D-mannose suppresses the angiogenesis and progression of colorectal cancer.

IF 3.3 2区生物学 Q2 BIOCHEMISTRY & MOLECULAR BIOLOGY

Acta biochimica et biophysica Sinica Pub Date : 2025-04-21 DOI:10.3724/abbs.2025043

Yu Du, Xinchao Zhang, Yixin Xu, Yuefan Zhou, Yanping Xu

{"title":"D-mannose suppresses the angiogenesis and progression of colorectal cancer.","authors":"Yu Du, Xinchao Zhang, Yixin Xu, Yuefan Zhou, Yanping Xu","doi":"10.3724/abbs.2025043","DOIUrl":null,"url":null,"abstract":"Angiogenesis is an important factor influencing the development of solid tumors, and vascular endothelial growth factor receptor-2 (VEGFR2) is a central regulator of angiogenesis. Antibodies and inhibitors against VEGFR2 have been widely used in various malignancies. However, the regulatory mechanism of VEGFR2 has not been fully clarified. Here, we show that D-mannose can significantly inhibit angiogenesis and tumor growth by degrading VEGFR2. Specifically, D-mannose inactivates GSK3β by promoting the phosphorylation of GSK3β at Ser9, enhances the nuclear translocation of TFE3, and promotes lysosomal biogenesis, thereby increasing the lysosome-mediated degradation of VEGFR2. Thus, D-mannose significantly inhibits the proliferation, migration, and capillary formation of human umbilical vein endothelial cells (HUVECs) in vitro.

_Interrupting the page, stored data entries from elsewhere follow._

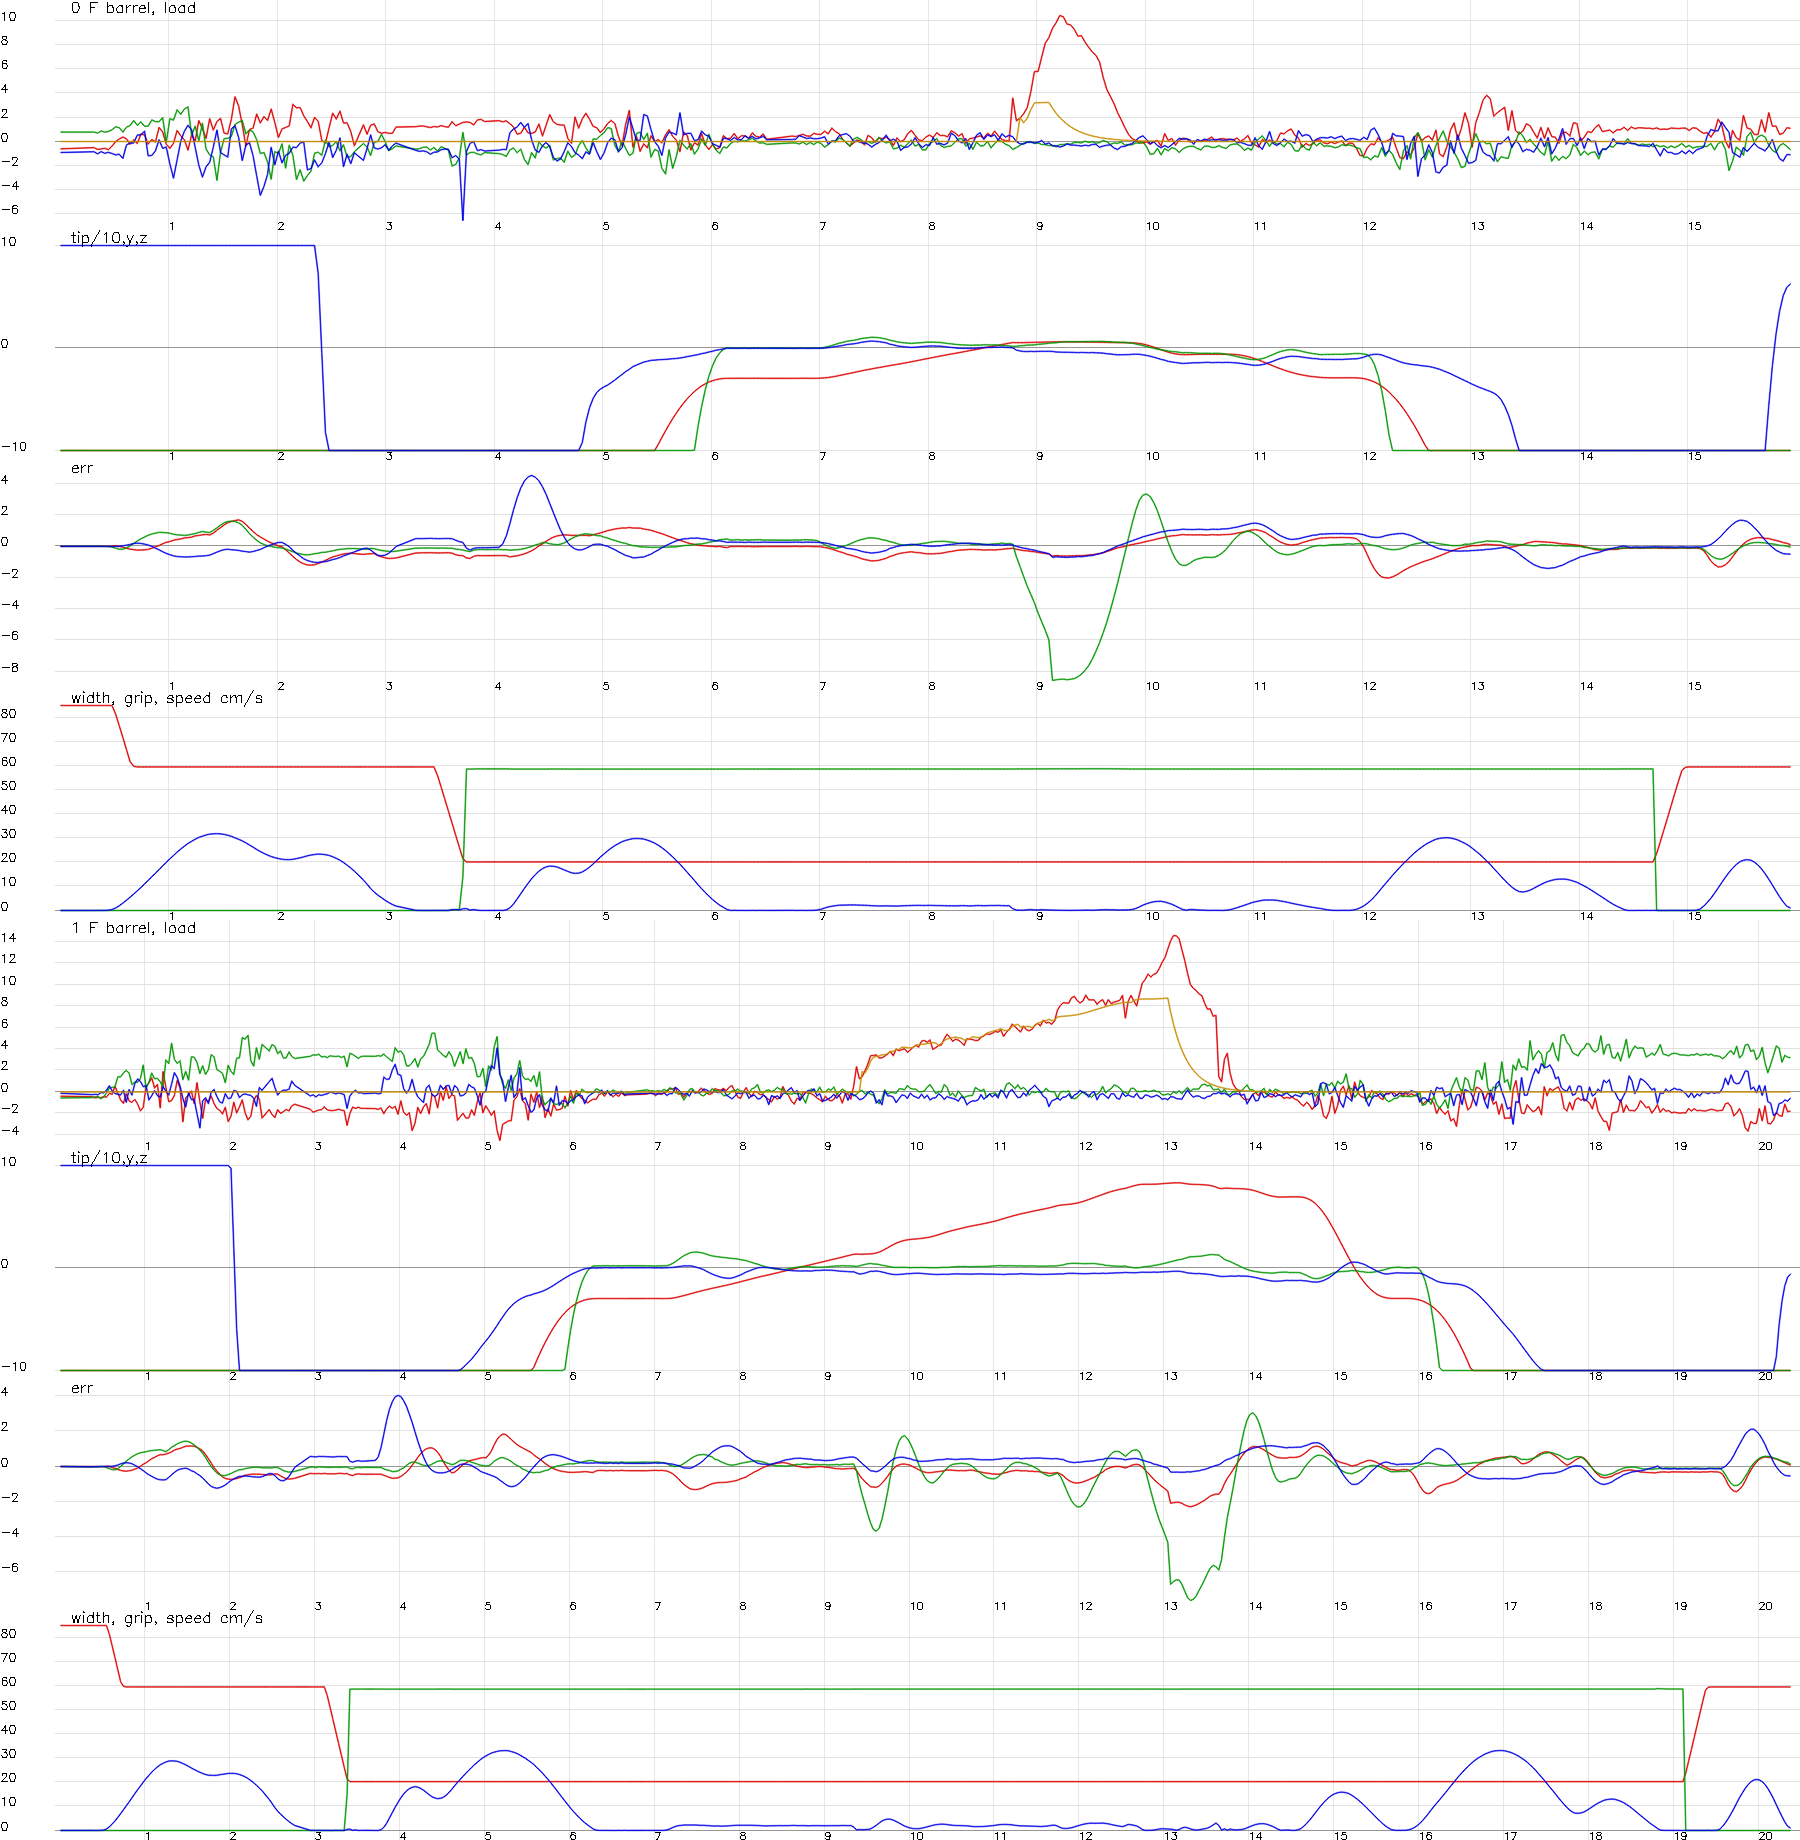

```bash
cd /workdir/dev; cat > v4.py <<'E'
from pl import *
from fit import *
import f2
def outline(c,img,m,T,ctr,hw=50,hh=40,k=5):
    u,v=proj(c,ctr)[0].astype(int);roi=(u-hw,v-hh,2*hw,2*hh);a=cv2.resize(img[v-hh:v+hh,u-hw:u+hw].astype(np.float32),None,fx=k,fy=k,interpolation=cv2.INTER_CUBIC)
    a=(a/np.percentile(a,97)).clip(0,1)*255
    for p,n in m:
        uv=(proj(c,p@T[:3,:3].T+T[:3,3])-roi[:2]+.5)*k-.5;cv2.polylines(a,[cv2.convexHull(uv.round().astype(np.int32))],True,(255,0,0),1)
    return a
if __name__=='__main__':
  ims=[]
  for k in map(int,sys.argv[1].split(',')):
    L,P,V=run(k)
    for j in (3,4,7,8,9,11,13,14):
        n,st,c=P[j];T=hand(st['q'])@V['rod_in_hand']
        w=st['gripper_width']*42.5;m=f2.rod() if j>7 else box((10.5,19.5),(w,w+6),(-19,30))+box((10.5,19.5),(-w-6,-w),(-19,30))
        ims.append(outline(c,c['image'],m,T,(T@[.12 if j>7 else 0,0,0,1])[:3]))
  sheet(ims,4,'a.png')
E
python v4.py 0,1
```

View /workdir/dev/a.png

Oral administration of D-mannose dramatically inhibits angiogenesis and tumor growth in mice. Our findings reveal a previously unrecognized anti-tumor mechanism of D-mannose by destabilizing VEGFR2 and provide a new strategy for the clinical treatment of colorectal cancer (CRC).","PeriodicalId":6978,"journal":{"name":"Acta biochimica et biophysica Sinica","volume":" ","pages":""},"PeriodicalIF":3.3000,"publicationDate":"2025-04-21","publicationTypes":"Journal Article","fieldsOfStudy":null,"isOpenAccess":false,"openAccessPdf":"","citationCount":"0","resultStr":null,"platform":"Semanticscholar","paperid":null,"PeriodicalName":"Acta biochimica et biophysica Sinica","FirstCategoryId":"99","ListUrlMain":"https://doi.org/10.3724/abbs.2025043","RegionNum":2,"RegionCategory":"生物学","ArticlePicture":[],"TitleCN":null,"AbstractTextCN":null,"PMCID":null,"EPubDate":"","PubModel":"","JCR":"Q2","JCRName":"BIOCHEMISTRY & MOLECULAR BIOLOGY","Score":null,"Total":0}

引用次数: 0

Abstract

Angiogenesis is an important factor influencing the development of solid tumors, and vascular endothelial growth factor receptor-2 (VEGFR2) is a central regulator of angiogenesis. Antibodies and inhibitors against VEGFR2 have been widely used in various malignancies. However, the regulatory mechanism of VEGFR2 has not been fully clarified. Here, we show that D-mannose can significantly inhibit angiogenesis and tumor growth by degrading VEGFR2. Specifically, D-mannose inactivates GSK3β by promoting the phosphorylation of GSK3β at Ser9, enhances the nuclear translocation of TFE3, and promotes lysosomal biogenesis, thereby increasing the lysosome-mediated degradation of VEGFR2. Thus, D-mannose significantly inhibits the proliferation, migration, and capillary formation of human umbilical vein endothelial cells (HUVECs) in vitro. Oral administration of D-mannose dramatically inhibits angiogenesis and tumor growth in mice. Our findings reveal a previously unrecognized anti-tumor mechanism of D-mannose by destabilizing VEGFR2 and provide a new strategy for the clinical treatment of colorectal cancer (CRC).

查看原文本刊更多论文

d -甘露糖抑制结直肠癌的血管生成和进展。

血管生成是影响实体瘤发生发展的重要因素，血管内皮生长因子受体-2 （VEGFR2）是血管生成的中心调控因子。针对VEGFR2的抗体和抑制剂已广泛用于各种恶性肿瘤。然而，VEGFR2的调控机制尚未完全阐明。在这里，我们发现d -甘露糖可以通过降解VEGFR2来显著抑制血管生成和肿瘤生长。具体来说，d -甘露糖通过促进GSK3β Ser9位点的磷酸化，增强TFE3的核易位，促进溶酶体的生物发生，从而增加溶酶体介导的VEGFR2降解，从而使GSK3β失活。因此，d -甘露糖在体外显著抑制人脐静脉内皮细胞（HUVECs）的增殖、迁移和毛细血管形成。口服d -甘露糖可显著抑制小鼠血管生成和肿瘤生长。我们的研究结果揭示了d -甘露糖通过破坏VEGFR2的抗肿瘤机制，并为结直肠癌（CRC）的临床治疗提供了新的策略。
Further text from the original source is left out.